Время прошло незаметно. В шесть вечера Еремин встал, поцеловал Генриэтту Николавну и начал приводить себя в форму. В шесть тридцать в дверь постучали. Еремин вздрогнул. Это был он, изменившийся, поседевший полковник Елдасов. Некогда жуир и картежник, он спал с лица, нос заострился. В нелепом тулупе, без усов, он работал, очевидно, под дворника.

— Здравствуйте, милостисдарь, — молвил он, подойдя к Еремину, заглянул ему в глаза. — Какими судьбами в нашем злосчастном царстве?

— Вызвался добровольно.

— Ну и… надолго?

— На одни сутки. Вот вам пакет.

— Спасибо. А вот вам — свеженькое. Передайте генералу Деникину лично.

— Что это? Извините, мне велено запомнить.

— Телеграмма Ленина в РВСР. От 22 октября. Читайте!

— Покончить с Деникиным (именно покончить — добить) нам дьявольски важно. Надо кончить с Деникиным скоро, тогда мы повернем все против Юденича. Пора окончательно раздавить так называемых добровольцев — помещичьих сынков, наемных бандитов и другую сволочь.

— Вы поняли, поручик?

— Все понял.

— И ваше впечатление?

— Впечатление сильное.

— А Москва?

— Да…

— Оно, впрочем, естественно. Тут и слепой увидит, и немой заговорит.

— Я чувствовал заранее, но…

— Не надо чувствовать заранее, не надо предполагать. Слов не надо. Надо просто быть. И тогда откроются перед вами… эх, ну да что там.

— Полковник… Анатолий Михалыч, пойдемте со мной! Вам здесь нельзя оставаться.

— Можно, — резюмировал полковник Елдасов, — ибо не так все страшно. Главное — правильно видеть. Европеец — он видит мир-схему, мир-объект. Но русский — он видит мир, с которым совладать нельзя: мир-крест. Чего уж там? Вот почему мы говорим о могучем дыхании космоса на просторах глубинной России. Кто это познал, тот полюбил эту землю за великие… как это сказать, святости и безобразия. Хватит об этом! Никуда я не пойду! Я провел в Париже полвойны, я понял, я лучше сгину здесь, чем сосать аперитив на Монмартре.

— Полковник, вы, вы, вы… — Еремин задохнулся от внезапного и выглянул в окно перевести дух: две одинокие собаки бегали по двору. Октябрьская трава торчала здесь и там зелеными клочками, и всюду: на брусчатке, на траве и на голой почве — лежали светло-желтые листья. Тут же стоял красногвардеец с винтовкой и дышал в ладони.

— Кажись, попались, — слабо улыбнулся Еремин. В дверь стали ломиться.

— Бегите, поручик! — Полковник поднатужился, припер дверь. — Не забудьте пакет! — Раздался выстрел. — Тело ты неприкаянное, тело мое, — охнул полковник, держась за бок.

— Убрать контру! — сказал вошедший комиссар Оглобиньш — громадный, лысый, в кожаном реглане.

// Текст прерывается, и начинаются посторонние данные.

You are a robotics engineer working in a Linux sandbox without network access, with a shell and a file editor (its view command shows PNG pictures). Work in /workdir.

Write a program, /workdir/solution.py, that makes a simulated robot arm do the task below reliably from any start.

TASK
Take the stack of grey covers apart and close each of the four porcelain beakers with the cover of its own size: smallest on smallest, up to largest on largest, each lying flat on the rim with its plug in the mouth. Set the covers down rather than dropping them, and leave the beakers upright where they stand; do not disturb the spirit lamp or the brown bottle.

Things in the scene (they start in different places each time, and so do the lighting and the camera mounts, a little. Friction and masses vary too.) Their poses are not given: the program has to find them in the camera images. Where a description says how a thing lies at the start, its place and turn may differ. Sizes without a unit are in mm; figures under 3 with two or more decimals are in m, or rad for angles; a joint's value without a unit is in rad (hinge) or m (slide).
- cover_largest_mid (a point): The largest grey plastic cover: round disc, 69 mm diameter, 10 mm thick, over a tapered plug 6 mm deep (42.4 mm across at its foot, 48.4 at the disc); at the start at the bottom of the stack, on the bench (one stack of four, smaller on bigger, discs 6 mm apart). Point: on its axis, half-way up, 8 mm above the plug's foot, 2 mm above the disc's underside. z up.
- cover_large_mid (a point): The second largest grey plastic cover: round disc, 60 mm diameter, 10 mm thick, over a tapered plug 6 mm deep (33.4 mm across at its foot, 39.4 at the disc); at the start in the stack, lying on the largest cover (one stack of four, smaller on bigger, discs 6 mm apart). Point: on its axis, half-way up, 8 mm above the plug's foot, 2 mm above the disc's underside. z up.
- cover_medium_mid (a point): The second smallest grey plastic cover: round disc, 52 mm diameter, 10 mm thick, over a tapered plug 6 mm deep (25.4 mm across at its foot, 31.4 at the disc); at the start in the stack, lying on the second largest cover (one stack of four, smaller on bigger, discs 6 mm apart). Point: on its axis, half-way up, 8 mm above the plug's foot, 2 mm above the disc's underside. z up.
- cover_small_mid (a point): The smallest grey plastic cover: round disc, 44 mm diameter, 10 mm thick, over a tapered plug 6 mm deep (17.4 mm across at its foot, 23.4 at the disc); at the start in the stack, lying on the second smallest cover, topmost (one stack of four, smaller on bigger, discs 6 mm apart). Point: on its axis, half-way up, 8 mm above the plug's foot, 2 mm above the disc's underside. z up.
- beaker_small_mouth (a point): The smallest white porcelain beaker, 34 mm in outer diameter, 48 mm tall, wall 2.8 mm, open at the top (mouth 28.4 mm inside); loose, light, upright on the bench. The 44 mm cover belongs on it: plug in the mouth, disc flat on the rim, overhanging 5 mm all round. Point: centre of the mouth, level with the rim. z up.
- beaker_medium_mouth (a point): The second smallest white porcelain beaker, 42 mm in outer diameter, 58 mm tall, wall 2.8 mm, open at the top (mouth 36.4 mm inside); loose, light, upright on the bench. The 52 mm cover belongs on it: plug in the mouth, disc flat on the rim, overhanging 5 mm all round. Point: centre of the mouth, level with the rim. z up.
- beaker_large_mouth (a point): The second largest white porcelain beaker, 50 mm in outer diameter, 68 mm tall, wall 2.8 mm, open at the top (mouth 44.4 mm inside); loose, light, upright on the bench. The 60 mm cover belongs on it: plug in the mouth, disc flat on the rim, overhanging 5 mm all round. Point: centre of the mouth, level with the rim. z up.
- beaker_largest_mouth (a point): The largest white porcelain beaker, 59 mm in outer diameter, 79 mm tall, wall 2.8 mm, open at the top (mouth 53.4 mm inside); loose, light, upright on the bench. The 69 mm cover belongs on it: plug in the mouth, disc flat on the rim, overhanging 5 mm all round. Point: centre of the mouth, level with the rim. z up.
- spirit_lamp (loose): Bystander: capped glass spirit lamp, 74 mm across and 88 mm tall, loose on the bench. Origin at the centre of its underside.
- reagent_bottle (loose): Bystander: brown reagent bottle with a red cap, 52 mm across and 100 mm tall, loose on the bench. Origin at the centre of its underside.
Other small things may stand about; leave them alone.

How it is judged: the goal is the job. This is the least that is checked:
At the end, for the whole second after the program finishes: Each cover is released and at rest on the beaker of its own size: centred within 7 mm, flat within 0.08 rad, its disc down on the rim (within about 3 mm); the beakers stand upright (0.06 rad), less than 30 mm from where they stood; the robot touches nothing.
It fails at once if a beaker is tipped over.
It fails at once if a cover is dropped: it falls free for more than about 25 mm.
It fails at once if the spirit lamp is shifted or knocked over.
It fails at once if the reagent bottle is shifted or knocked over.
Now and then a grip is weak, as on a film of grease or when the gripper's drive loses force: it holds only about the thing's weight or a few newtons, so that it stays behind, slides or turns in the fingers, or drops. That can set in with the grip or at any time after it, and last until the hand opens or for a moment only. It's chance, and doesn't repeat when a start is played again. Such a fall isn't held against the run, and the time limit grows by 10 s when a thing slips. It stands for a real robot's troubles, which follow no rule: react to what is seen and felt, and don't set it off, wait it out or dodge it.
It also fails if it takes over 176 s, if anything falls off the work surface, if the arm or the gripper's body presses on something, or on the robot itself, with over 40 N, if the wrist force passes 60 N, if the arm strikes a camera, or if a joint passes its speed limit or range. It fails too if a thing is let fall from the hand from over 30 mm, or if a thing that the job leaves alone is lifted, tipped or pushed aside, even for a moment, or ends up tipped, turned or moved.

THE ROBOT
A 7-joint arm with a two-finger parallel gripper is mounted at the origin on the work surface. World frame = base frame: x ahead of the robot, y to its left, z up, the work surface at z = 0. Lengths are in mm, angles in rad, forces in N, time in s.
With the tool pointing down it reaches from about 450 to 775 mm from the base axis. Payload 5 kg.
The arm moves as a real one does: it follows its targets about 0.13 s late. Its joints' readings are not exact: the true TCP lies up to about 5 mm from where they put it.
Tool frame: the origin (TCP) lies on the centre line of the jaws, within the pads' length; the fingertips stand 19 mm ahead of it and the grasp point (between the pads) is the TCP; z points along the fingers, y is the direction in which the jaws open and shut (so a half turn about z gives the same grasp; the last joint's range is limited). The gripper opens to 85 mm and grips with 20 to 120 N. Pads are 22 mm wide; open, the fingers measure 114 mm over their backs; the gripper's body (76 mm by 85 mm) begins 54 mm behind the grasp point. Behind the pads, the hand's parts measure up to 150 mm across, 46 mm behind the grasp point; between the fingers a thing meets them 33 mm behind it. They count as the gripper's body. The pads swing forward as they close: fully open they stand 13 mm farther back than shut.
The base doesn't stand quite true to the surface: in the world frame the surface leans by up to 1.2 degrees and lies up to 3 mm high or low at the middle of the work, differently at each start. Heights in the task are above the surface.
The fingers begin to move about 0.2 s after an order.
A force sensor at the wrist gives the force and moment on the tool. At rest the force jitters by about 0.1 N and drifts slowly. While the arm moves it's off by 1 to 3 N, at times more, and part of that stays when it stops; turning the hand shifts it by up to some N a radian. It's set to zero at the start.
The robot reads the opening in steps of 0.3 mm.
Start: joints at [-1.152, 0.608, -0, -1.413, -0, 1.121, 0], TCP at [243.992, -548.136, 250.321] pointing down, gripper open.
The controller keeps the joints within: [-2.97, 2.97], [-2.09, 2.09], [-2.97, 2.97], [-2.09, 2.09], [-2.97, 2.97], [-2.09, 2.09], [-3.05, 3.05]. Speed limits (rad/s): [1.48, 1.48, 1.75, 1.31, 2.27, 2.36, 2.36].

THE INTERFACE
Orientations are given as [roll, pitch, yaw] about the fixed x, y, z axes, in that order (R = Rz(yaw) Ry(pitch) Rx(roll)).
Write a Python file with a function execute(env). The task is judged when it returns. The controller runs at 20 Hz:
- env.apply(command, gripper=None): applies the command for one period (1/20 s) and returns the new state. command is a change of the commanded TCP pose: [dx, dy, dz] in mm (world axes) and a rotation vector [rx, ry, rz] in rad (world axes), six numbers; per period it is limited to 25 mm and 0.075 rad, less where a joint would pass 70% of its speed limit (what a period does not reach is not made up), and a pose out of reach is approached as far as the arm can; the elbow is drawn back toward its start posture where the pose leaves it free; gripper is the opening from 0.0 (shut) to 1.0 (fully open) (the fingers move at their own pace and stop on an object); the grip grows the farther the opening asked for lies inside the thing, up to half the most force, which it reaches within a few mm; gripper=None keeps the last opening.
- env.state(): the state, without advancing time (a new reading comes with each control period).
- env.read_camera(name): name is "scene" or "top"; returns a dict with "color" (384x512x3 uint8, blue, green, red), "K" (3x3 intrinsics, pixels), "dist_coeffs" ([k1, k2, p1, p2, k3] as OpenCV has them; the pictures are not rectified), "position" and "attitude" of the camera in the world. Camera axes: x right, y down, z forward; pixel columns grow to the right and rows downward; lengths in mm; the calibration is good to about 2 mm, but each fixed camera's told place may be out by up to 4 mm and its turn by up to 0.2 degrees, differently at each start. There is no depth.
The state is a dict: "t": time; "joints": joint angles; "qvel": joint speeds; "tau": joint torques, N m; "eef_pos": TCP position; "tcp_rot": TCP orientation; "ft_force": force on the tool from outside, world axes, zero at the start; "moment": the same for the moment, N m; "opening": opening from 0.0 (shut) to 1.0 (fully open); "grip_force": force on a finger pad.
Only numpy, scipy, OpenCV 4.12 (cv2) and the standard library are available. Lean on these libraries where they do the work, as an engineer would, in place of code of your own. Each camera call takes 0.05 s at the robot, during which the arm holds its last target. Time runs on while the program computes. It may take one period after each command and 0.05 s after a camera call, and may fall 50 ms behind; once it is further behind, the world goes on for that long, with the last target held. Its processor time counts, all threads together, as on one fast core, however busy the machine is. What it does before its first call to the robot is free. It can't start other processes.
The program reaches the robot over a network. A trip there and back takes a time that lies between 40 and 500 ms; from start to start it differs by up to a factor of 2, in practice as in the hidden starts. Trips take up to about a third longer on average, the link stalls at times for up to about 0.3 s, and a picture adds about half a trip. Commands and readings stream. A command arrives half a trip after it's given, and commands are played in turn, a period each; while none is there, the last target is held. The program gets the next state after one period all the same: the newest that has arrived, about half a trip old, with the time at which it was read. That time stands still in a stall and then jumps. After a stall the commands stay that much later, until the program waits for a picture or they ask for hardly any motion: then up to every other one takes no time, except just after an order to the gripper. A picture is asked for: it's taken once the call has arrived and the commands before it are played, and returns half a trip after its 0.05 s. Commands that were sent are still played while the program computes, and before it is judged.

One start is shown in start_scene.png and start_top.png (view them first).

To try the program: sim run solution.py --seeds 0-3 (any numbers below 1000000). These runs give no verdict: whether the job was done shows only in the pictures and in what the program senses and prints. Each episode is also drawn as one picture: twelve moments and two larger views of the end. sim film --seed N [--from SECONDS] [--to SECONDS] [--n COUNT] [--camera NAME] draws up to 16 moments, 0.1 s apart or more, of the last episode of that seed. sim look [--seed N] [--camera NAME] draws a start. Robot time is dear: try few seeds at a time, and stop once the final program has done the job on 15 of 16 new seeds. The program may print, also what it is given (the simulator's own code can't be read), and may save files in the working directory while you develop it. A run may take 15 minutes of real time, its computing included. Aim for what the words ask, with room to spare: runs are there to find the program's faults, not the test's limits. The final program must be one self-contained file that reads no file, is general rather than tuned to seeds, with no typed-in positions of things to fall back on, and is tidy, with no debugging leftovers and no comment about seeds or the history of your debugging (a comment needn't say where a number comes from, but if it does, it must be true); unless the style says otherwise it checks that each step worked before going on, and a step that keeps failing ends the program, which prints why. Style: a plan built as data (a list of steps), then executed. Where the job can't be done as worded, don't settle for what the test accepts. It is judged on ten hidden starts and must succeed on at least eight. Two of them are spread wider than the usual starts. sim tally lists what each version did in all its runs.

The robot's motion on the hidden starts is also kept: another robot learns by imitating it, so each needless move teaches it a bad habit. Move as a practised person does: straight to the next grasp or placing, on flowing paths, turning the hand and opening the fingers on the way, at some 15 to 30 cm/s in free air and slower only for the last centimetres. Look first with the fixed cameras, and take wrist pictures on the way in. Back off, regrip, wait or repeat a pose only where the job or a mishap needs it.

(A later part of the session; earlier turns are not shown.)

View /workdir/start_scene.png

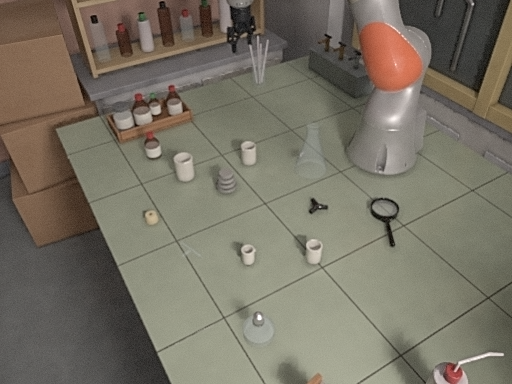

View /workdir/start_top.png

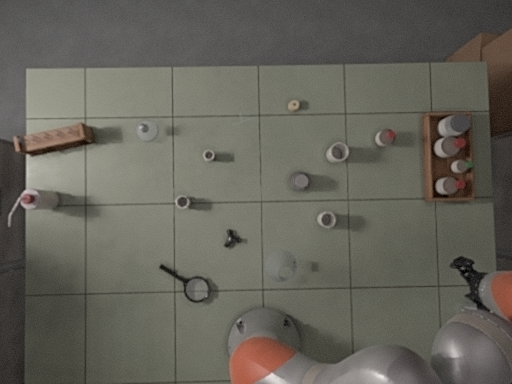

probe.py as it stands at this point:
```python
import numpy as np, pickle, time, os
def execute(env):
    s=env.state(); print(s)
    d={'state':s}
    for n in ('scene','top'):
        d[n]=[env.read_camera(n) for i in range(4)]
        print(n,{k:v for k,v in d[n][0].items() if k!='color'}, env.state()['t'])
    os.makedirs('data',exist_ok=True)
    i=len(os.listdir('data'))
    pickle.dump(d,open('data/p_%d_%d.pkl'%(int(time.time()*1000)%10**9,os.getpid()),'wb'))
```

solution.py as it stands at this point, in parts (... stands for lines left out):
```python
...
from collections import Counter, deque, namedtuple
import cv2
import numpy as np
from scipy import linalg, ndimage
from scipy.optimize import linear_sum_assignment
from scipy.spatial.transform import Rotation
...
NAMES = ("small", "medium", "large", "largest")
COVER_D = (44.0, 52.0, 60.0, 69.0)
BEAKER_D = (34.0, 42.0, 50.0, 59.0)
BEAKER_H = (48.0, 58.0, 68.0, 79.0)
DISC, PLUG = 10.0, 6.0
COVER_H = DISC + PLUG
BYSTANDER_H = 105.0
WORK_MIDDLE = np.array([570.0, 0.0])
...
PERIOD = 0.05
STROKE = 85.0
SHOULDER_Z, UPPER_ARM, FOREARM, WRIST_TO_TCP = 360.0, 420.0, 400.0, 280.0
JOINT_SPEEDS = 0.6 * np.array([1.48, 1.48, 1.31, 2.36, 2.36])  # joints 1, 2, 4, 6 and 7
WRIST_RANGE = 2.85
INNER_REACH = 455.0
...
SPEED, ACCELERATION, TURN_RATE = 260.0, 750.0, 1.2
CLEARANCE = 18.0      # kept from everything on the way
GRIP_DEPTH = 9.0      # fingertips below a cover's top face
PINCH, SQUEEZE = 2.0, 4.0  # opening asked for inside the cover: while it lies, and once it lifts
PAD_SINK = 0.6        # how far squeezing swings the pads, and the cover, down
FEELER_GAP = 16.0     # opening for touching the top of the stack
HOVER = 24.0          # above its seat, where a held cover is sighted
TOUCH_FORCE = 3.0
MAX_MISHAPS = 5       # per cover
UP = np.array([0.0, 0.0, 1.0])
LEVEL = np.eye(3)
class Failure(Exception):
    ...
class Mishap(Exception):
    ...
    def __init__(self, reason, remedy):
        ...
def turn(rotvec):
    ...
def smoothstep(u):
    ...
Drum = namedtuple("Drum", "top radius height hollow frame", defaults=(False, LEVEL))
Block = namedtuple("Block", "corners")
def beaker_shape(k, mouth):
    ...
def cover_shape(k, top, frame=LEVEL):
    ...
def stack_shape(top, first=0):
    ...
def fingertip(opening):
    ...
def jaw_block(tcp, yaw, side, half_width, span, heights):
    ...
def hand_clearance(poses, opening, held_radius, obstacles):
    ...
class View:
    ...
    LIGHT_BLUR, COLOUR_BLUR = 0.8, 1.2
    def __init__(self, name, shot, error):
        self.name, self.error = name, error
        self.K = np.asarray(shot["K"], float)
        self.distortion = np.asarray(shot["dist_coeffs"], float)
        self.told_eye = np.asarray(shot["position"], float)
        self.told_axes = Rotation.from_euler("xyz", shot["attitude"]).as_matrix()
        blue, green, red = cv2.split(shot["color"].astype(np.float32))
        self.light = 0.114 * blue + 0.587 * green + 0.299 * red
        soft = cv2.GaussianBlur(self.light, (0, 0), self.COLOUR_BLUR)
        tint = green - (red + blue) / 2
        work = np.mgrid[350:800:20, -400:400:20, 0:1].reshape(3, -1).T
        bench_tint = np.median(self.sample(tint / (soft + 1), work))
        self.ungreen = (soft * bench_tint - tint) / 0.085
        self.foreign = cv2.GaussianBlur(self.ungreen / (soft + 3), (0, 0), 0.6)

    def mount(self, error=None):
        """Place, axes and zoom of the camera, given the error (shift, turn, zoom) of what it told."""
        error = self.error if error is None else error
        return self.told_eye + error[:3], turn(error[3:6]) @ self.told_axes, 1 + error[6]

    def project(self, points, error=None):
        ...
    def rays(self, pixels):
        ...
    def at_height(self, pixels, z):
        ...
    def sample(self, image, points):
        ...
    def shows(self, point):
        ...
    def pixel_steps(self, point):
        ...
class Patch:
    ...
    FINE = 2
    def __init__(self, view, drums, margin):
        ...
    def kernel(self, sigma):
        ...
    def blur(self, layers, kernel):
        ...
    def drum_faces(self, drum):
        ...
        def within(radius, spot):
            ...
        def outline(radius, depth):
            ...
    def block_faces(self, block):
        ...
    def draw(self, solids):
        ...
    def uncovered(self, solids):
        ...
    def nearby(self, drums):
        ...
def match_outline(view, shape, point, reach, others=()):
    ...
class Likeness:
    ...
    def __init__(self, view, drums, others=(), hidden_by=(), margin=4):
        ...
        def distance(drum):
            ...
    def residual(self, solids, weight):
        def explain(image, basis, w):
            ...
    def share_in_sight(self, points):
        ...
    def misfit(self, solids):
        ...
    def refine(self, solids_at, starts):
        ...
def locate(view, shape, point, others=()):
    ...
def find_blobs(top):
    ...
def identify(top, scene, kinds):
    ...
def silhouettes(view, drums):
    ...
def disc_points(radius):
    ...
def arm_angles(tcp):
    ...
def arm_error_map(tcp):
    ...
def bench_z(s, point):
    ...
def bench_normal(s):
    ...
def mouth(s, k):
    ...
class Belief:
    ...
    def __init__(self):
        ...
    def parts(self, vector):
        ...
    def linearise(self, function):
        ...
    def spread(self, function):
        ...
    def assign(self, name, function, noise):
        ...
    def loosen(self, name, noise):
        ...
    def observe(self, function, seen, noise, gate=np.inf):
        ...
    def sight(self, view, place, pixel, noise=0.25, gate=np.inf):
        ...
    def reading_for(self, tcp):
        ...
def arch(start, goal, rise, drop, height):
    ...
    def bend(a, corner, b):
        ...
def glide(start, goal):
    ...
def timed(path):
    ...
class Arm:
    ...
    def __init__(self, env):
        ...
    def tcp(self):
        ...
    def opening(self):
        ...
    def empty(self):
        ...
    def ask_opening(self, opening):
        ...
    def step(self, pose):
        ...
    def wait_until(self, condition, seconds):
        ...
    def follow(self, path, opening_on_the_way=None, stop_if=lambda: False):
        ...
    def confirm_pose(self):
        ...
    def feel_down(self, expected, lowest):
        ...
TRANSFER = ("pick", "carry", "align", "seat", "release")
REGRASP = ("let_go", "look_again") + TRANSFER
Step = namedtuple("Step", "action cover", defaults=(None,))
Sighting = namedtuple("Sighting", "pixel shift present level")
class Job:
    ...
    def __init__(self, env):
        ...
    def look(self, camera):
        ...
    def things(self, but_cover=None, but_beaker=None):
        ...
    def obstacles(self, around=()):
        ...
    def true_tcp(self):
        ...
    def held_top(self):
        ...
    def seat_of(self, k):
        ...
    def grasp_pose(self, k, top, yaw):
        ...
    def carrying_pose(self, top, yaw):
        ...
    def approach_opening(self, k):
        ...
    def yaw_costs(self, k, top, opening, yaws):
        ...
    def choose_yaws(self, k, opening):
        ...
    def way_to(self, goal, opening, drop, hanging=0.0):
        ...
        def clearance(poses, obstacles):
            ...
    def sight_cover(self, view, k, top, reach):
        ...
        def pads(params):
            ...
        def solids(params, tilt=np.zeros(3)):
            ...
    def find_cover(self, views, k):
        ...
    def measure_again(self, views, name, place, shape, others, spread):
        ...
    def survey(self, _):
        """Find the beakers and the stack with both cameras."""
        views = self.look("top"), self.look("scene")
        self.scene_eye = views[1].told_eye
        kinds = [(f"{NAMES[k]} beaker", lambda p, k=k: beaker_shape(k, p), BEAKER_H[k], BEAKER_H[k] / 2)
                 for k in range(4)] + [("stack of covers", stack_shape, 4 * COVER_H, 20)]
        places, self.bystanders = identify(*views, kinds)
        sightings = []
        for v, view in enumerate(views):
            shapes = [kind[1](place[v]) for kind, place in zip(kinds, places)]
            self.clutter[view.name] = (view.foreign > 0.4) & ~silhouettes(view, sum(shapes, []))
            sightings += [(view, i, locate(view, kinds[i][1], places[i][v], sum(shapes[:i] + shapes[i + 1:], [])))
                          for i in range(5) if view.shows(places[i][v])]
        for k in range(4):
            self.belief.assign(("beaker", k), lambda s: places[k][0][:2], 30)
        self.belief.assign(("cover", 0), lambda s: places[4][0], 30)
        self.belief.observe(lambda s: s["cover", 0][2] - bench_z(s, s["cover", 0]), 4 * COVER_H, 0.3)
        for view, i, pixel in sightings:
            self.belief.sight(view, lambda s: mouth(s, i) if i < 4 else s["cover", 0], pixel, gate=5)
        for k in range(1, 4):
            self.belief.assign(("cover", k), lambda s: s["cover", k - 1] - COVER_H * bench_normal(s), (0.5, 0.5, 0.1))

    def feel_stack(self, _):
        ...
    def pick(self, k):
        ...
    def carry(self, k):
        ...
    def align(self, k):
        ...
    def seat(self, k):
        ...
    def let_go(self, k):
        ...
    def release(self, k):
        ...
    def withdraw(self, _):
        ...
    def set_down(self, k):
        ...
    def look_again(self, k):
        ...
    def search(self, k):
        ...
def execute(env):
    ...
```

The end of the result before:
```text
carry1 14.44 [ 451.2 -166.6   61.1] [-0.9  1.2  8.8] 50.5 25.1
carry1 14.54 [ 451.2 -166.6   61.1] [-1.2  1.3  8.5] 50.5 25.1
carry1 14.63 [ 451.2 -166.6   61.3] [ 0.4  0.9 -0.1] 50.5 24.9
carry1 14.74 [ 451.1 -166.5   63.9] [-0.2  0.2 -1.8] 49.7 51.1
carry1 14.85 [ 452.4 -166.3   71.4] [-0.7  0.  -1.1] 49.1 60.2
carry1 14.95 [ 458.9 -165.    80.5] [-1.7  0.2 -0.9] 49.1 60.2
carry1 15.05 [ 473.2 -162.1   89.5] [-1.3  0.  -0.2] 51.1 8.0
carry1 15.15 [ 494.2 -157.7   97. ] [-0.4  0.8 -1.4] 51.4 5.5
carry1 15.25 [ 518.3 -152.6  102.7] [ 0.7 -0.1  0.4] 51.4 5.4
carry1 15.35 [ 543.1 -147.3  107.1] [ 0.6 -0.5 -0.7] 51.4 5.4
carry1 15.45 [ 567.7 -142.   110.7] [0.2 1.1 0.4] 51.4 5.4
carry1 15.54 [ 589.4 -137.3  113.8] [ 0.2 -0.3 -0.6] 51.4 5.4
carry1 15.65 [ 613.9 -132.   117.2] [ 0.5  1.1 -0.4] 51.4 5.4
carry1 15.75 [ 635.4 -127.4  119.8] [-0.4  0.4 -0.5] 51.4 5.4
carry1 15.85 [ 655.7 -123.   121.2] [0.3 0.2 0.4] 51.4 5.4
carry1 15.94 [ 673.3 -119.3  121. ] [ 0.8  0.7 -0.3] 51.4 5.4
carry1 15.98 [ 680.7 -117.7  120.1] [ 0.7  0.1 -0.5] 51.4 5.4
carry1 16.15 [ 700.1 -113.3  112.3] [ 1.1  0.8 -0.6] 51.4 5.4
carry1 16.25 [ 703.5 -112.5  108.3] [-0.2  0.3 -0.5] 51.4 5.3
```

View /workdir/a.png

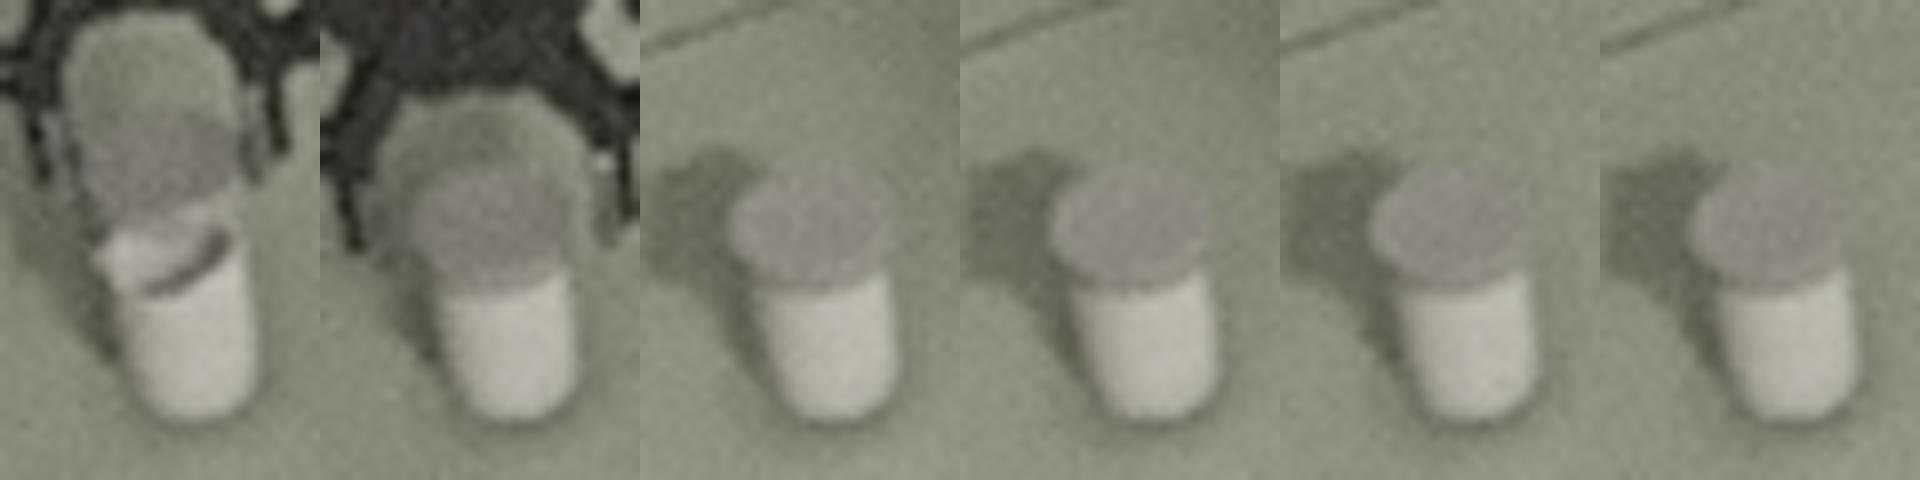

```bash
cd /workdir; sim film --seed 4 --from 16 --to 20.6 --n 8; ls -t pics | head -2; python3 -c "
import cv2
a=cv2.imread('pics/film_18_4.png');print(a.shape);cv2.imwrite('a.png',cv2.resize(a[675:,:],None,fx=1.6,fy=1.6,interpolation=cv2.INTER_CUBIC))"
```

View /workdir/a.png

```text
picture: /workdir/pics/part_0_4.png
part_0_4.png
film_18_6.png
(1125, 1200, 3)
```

Еремин был уже далеко: выскочив в окно, он скакал по крышам. Московские кровли издавали скрежещущий звук.

С крыши дома N 5 он видел город: приземистый, пустынный. Фронтоны, тени, дома доходные. Последний благовест, конец иллюзий.

— Прощай, Москва! — Еремин залез в чердачное окно, пробрался через рухлядь, бросил по пути пакет, по черной лестнице спустился вниз, и здесь его уже ждали.

— Ну что, дружок, долго от нас петлять будешь? — улыбнулся Оглобиньш, играя револьвером. Со связанными руками Еремин был отведен в ближайшее отделение ЧК. Допрос был короткий.

— Офицер?

— Офицер.

— Против советской власти?

— Да не то чтобы за.

— Сотрудничать с нами будете?

— Навряд ли.

— Все ясно. Распишитесь. Приговор будет приведен в исполнение.

— Когда?

— Завтра утром.

— Спасибо. Один вопрос.

— Говорите.

— Впрочем, нет. И так все ясно. — В графе «Понятые», он вспомнил, стояло четко: М. Логовая.

— Ну, если вопросов нет, то попрошу в камеру. Боец Махрютин!

Боец Махрютин, он же неунывающий солдат Егор, проводил поручика в камеру и запер за ним дверь. Подвал был глух и темен. В доброе старое время купец Томазин держал здесь доски и прочий пиломатериал.